AVR-X3500H's SINAD at 5 W was 82.6/82.4 dB
XLS 2502 at 5 W, SINAD was 69.8/71.9 dB

The XLS2502 only need 1.4 V for it to reach its rated 440 W, that means at 1.2 V, it would still output a respectable a whopping 320 W!
And the 3500 could do SINAD 95.2/95.3 dB at 1.2 V.

So unless you really need 320 W, I would leave the sensitivity at 1.4 V. If you set it to 0.775 V, the preamp output would be worse because it would spend more time at below 0.8 V and the XLS 2502 would be noisier because of the much higher gain.

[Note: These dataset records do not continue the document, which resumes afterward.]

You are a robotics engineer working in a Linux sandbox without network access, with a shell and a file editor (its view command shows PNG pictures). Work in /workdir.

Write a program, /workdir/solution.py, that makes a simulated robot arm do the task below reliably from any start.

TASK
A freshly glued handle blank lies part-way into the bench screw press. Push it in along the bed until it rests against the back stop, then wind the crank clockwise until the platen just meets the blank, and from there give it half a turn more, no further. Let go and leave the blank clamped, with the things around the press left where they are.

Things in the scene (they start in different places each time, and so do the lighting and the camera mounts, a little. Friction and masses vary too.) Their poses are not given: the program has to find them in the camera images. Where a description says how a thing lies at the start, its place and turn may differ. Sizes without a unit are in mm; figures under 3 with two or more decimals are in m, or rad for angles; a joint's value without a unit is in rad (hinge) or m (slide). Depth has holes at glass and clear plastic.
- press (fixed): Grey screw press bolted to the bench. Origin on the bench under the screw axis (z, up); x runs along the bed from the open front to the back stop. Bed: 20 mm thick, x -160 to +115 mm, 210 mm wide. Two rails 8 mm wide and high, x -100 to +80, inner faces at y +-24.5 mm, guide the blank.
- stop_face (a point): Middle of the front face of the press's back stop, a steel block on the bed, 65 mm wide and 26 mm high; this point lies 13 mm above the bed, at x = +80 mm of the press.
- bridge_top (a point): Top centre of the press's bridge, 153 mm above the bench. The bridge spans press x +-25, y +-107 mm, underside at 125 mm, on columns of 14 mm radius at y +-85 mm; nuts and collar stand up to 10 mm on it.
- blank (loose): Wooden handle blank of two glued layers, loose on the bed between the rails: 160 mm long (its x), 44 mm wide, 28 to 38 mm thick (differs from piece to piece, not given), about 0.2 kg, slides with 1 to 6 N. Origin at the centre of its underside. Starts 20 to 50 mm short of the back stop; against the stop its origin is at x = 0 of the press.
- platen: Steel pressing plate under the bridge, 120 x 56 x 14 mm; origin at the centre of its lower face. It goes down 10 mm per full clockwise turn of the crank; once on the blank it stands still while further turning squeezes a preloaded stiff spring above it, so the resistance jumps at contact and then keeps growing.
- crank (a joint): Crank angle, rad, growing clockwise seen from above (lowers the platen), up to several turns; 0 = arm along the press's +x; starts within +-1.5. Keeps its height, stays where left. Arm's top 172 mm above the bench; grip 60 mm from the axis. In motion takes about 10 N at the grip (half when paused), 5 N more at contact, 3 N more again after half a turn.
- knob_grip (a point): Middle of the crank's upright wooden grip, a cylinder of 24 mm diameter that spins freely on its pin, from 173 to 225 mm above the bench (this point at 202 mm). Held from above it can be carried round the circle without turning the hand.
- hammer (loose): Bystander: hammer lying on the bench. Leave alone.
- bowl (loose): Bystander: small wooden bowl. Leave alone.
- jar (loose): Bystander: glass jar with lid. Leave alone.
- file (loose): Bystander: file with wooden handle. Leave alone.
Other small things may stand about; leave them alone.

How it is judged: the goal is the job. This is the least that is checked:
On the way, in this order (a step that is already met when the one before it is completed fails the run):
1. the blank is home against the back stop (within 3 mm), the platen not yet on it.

I certainly don't need anywhere near that power.. picked it on a whim as I was getting a really good deal on it (~$350 equivalent) and am still sure I will find some use for it - if not with the X3500 then elsewhere :)
The speakers are fairly sensitive (91db) but apparently they drop to <3 ohms for a fairly wide band between 80-600 hz (Focal Aria 926)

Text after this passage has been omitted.